В истории участвовавшего в сражении немецкого полка читаем: "С рассветом длинная колонна противника медленно начала выходить из леса, не имея никакого прикрытия и представляя собой мишень, подобную которой никто не видел даже на мирных маневрах. К сожалению, огонь был начат взволнованными стрелками слишком рано; затем последовал общий огонь обоих батальонов и пулеметной роты. Он велся из всех шести стволов. Более устрашающий результат трудно себе представить. Русские пытались скрыться в лесу, бросая повозки и лошадей. Перепуганные животные бесцельно метались по полю, повозки опрокидывались, вокруг был дикий хаос. Некоторые части пытались занять позиции на окраине леса, но уже вскоре начали поднимать привязанные к штыкам белые платки, показывая тем самым, что они считают дальнейшую борьбу бессмысленной"[188].

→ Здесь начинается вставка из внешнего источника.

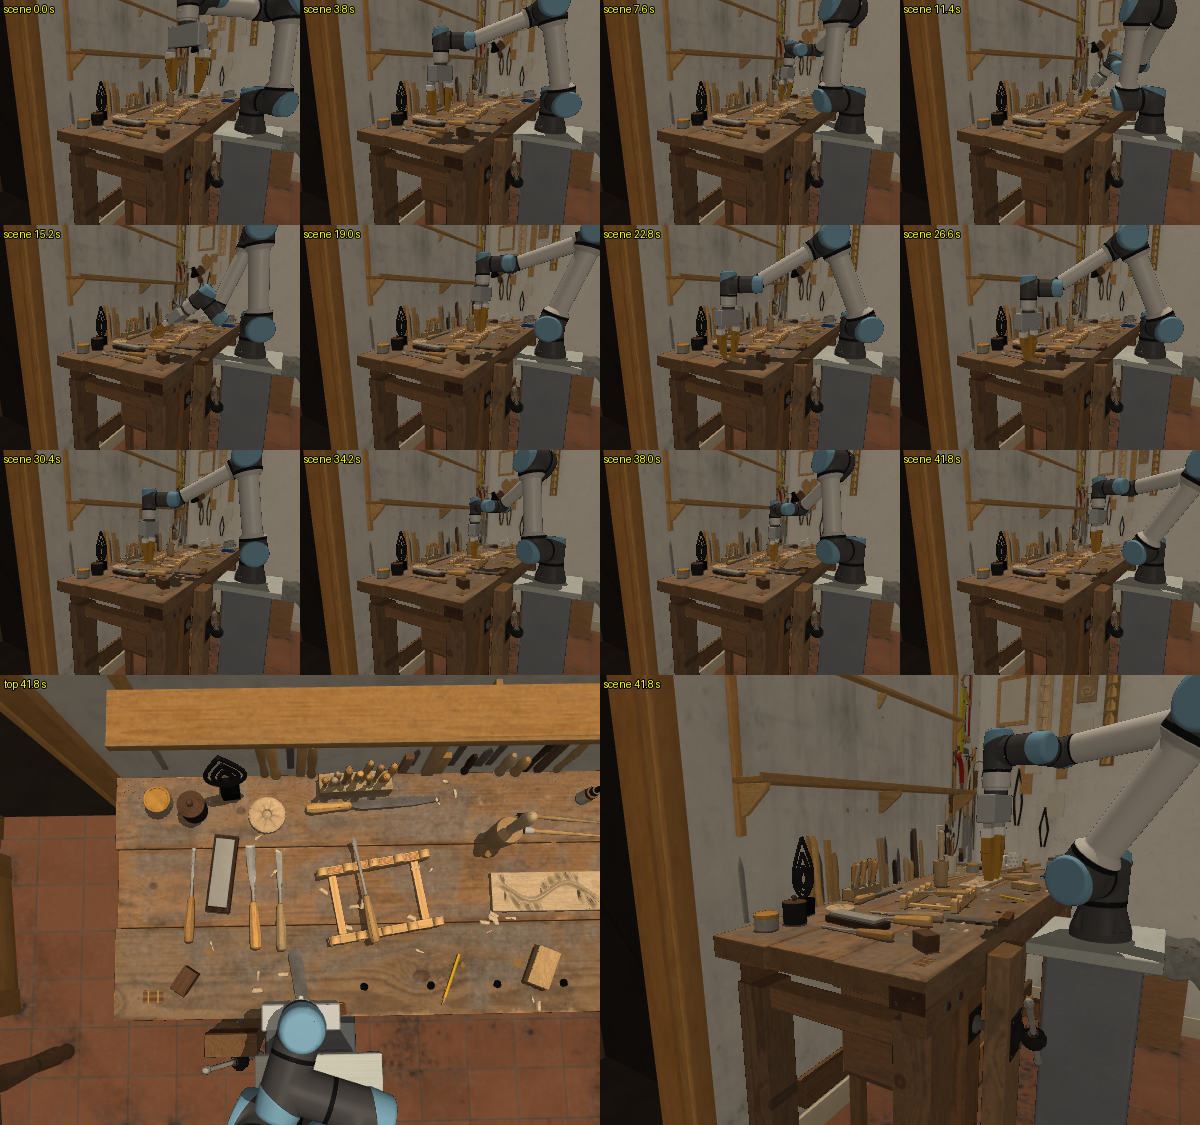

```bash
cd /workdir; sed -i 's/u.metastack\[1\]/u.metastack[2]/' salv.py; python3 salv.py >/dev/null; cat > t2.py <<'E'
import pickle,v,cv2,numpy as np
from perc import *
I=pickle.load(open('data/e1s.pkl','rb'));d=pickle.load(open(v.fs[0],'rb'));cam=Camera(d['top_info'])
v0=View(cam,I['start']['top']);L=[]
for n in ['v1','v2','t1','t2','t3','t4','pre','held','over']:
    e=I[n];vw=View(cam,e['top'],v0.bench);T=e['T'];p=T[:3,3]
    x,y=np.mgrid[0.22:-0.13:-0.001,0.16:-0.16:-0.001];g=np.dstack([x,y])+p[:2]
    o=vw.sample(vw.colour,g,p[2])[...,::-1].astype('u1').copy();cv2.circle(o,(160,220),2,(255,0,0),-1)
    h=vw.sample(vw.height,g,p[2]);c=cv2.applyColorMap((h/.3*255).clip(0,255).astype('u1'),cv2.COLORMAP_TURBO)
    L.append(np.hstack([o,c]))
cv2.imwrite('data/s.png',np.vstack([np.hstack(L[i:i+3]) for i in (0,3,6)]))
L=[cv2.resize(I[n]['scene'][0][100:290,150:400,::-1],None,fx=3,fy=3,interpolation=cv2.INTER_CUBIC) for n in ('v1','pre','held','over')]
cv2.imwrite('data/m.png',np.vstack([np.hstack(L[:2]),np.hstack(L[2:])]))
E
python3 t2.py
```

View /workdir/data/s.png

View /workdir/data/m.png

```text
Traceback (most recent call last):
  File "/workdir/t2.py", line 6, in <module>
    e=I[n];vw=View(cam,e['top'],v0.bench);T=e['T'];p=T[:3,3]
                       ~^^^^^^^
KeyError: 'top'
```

К 30 августа окруженная армия Самсонова была разбита. Русский исследователь признает: "Русские были слабее немцев, артиллерия немцев была мощнее… У них не было хорошо укрепленных позиций, а имелось лишь местами налицо преимущество более раннего развертывания"[189].
Людендорф в самых смелых мечтах надеялся взять в плен 30 тысяч русских солдат, а насчитал 92 тысячи. Так началась агония русской армии. Когда свершится революция и Россия сделает страшный поворот, многие офицеры и генералы проголосуют просто против системы, не научившей своих солдат обращаться с компасом, пославшую Россию в смертный бой с бесшабашной исторической безответственностью.
Русский генерал Мартос описывает, как его, пленного, доставили в "маленькую грязную гостиницу в городе Остероде". Людендорф как всегда был груб, а Гинденбург проявлял рыцарственность. "Видя мое отчаяние, он долго держал мои руки и просил успокоиться. "Как достойному противнику я возвращаю вам вашу золотую саблю. Желаю вам более счастливых дней в будущем"[190].
Английский генерал Айронсайд назвал эту битву "одним из величайших поражений данной войны". 30 тысяч русских солдат были убиты, а 130 тысяч попали в плен. В Германию отправились 60 поездов с трофеями.